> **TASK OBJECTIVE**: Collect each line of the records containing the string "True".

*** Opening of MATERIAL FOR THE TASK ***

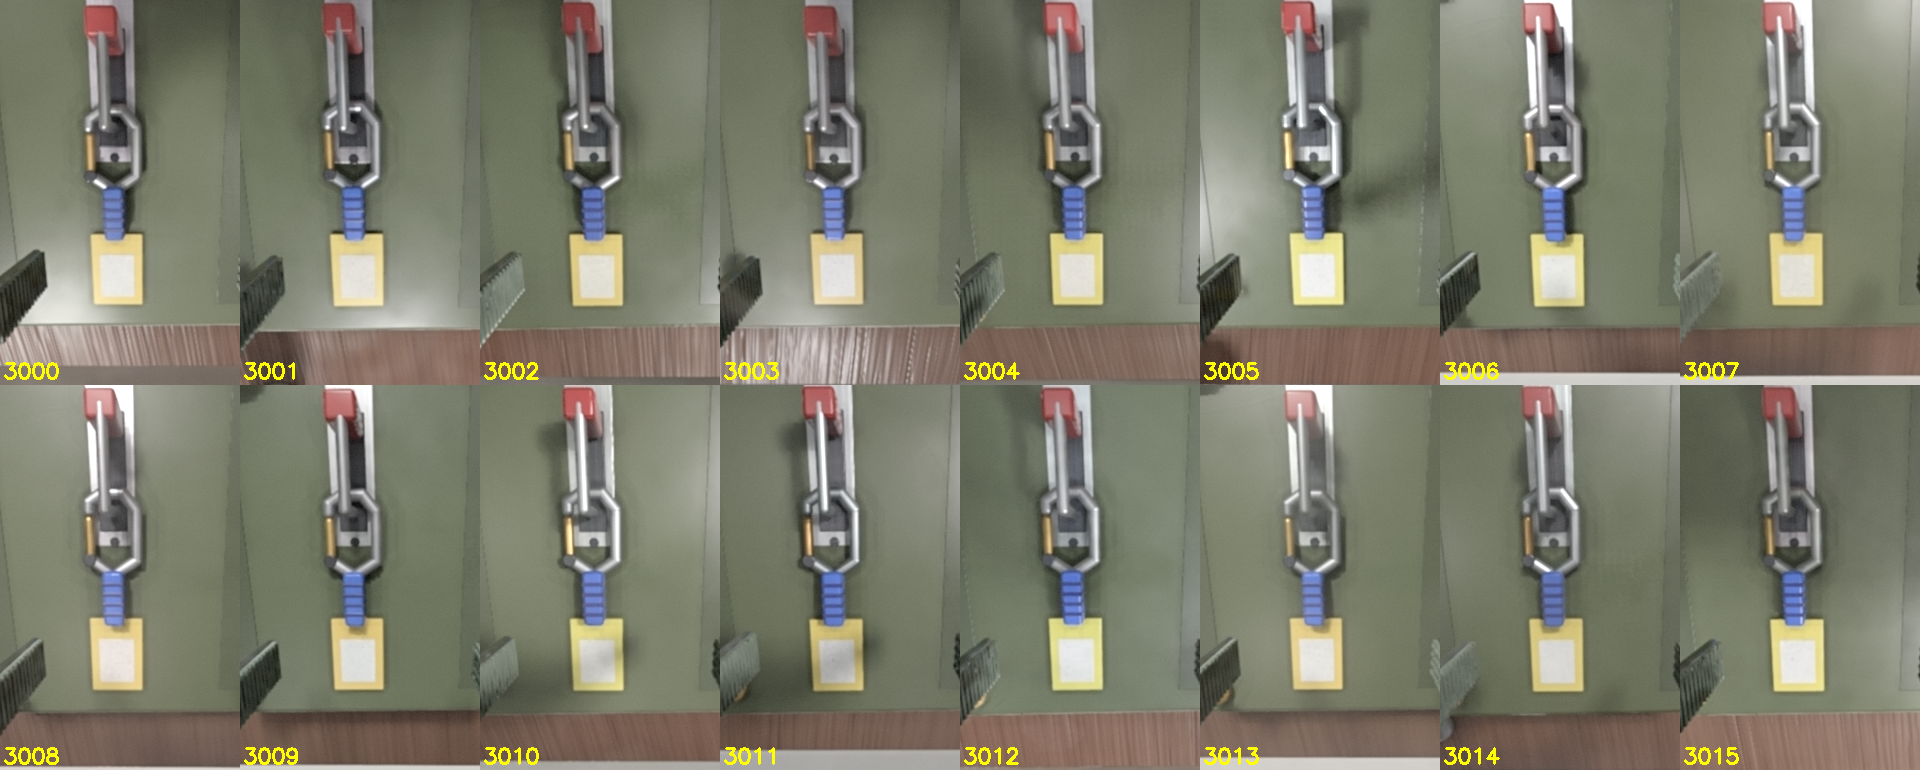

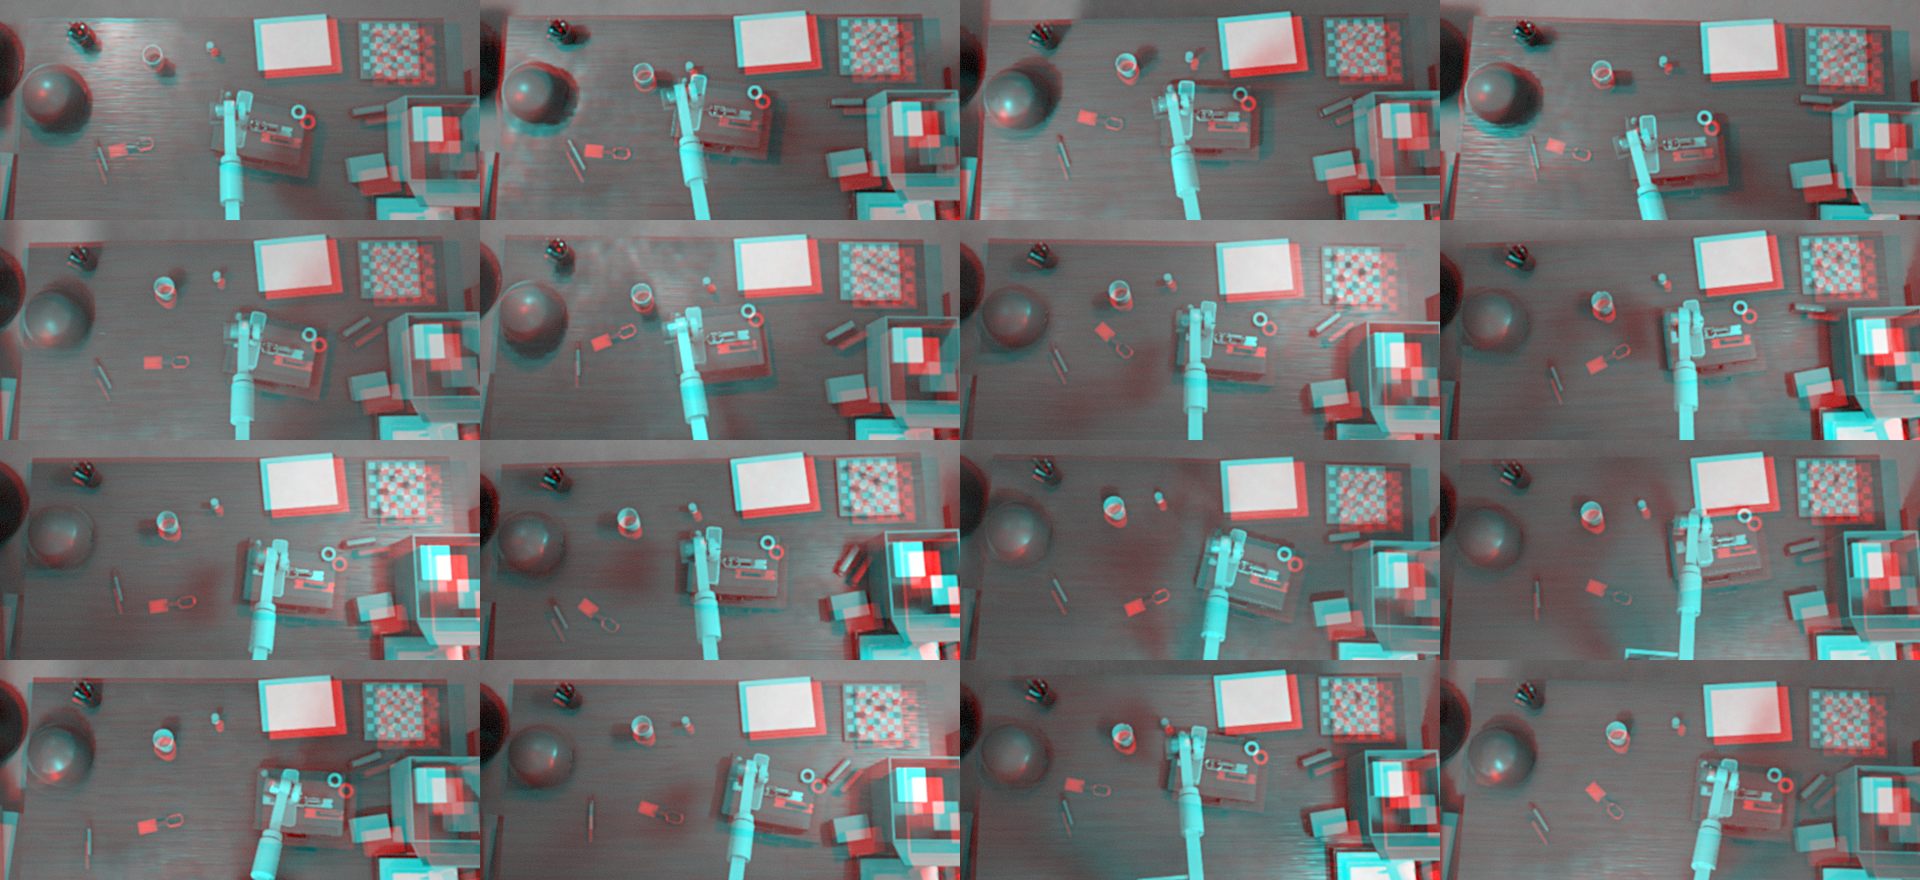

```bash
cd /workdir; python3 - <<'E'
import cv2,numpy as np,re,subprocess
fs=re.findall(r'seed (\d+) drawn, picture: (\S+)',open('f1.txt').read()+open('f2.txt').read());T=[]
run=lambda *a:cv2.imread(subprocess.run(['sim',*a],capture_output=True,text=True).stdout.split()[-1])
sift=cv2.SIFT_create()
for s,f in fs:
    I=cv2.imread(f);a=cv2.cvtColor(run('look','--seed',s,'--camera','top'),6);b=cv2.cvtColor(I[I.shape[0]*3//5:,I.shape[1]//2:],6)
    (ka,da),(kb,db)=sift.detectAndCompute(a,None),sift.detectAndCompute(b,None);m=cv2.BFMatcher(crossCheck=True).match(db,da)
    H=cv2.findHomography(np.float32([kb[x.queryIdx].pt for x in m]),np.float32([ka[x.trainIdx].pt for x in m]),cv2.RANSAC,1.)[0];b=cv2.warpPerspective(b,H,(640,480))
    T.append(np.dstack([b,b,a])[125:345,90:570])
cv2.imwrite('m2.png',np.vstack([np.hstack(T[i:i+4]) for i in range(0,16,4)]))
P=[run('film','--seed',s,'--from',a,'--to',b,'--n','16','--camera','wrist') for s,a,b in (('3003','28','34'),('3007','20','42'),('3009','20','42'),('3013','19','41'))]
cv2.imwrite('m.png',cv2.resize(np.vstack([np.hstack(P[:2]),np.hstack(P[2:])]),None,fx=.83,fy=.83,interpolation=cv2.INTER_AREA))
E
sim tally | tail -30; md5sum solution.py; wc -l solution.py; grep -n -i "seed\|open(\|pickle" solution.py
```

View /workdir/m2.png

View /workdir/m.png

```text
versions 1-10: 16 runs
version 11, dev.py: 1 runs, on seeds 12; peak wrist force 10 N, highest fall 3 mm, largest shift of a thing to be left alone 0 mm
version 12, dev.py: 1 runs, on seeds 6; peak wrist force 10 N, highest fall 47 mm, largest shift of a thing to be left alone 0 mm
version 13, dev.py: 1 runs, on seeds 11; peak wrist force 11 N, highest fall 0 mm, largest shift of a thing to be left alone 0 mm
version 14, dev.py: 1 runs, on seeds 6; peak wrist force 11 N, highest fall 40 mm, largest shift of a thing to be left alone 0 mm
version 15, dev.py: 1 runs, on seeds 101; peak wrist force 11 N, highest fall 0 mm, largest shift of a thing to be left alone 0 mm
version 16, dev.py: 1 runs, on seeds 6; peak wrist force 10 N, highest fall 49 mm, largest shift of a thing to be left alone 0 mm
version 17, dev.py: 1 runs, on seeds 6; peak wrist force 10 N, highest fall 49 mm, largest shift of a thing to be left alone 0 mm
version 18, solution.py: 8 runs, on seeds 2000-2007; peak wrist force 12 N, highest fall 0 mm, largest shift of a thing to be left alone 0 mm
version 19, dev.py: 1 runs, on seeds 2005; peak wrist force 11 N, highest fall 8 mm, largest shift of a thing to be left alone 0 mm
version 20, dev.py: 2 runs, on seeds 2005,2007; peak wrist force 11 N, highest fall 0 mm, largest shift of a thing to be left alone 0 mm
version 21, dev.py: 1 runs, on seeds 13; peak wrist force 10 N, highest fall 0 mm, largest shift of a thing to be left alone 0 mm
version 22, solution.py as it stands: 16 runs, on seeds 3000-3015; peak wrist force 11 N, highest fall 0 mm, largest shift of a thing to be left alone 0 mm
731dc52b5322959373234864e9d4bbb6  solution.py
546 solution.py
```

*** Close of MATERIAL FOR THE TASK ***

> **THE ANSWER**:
run=lambda *a:cv2.imread(subprocess.run(['sim',*a],capture_output=True,text=True).stdout.split()[-1])
    (ka,da),(kb,db)=sift.detectAndCompute(a,None),sift.detectAndCompute(b,None);m=cv2.BFMatcher(crossCheck=True).match(db,da)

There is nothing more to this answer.